In every time period there are good people. There are people who love each other. Family, found family, neighbors, friends, co-workers: we always are making bonds. And parents love their kids, even when society does not. Every parent? No. But I’d like to think a somewhat decent amount of parents. Especially those who have raised and loved and cherished their child to adulthood. Good, kind people is also an accurate historic possibility.
I spend a lot of time and energy on my books. Every author does. And personally, I don’t want to spend energy writing a story about how sad and horrible it is to be gay and how everyone hates all gays. Sorry, I just don’t want to focus my mental energy there. Similarly, I don’t write contemporary stories about gay teens on the streets. Or about people who get beaten up walking home from a club after they got a little too handsy in full view of the wrong drunk asshole. Or people who subtly get their work hours reduced after mentioning their sexuality. I know these things happen, I know they make powerful stories that deserve to be told, I know many authors write them well. But I don’t choose to write about them.
I think it’s okay that I don’t want to write those things. I think I should be able to write whatever kind of story I want to write.
and… Because I have done a shit ton of researching on the subject at this point, I feel confident in saying it is not only “realistic,” but probable, that a set of middle class parents in 1795 would have been at least mildly tolerant of their son’s sodomite ways. Would theirs have been a common tolerance? I don’t know. I doubt it. But I don’t think it would have been very rare, either. I could throw a lot of facts around (because I’m obsessing) but instead, I will throw this out there for consideration: Did any gay men survive undetected and get forced into a “straight” marriage? How about women in the same situation? Did they have children? Would they not be parents, too? Would they also call for their son to be hanged, if they found out he was gay like them?

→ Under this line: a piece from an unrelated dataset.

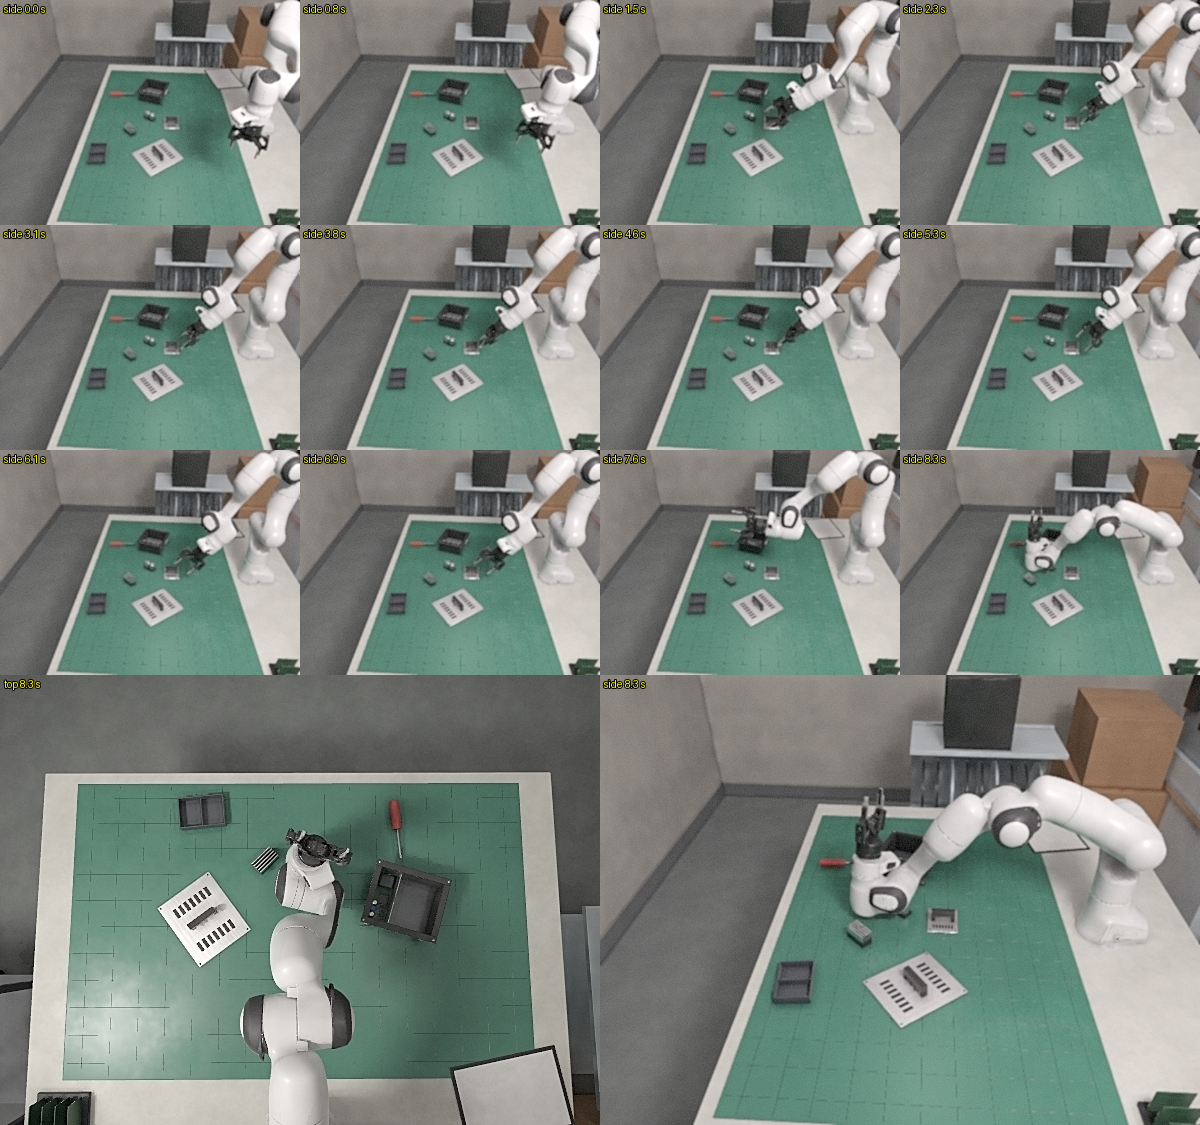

If we can accept it is possible, even if it’s rare, that a parent would tolerate their child’s “crime” of sodomy, then why are we so eager to cover that up? Why do we, through historical romance, perpetuate the idea that the past was so hostile? Why is it so easy for us to believe homosexuality was such a detestable, unforgivable crime? Is it to make ourselves feel better about how far we’ve supposedly come? Or is it that, when people reach for a historical m/m romance, what they are really wanting and expecting is the titillation of taboo sex?
Whatever the reason, the result is a continuation of the erasure of QUILTBAG history. There were QUILTBAG people all throughout history, in every country and during every time period. They existed and oftentimes thrived, even in unfriendly circumstances. They contributed to society and they had families and even communities who loved them. Just like they do now.
I want to write about those people. I realize this means my story will not mesh with many popular fantasies about the past. But I don’t write those fantasies, I write mine.
I think a good video on this topic is Chimamanda Ngozi Adichie‘s “The Danger of a Single Story” which I highly recommend viewing.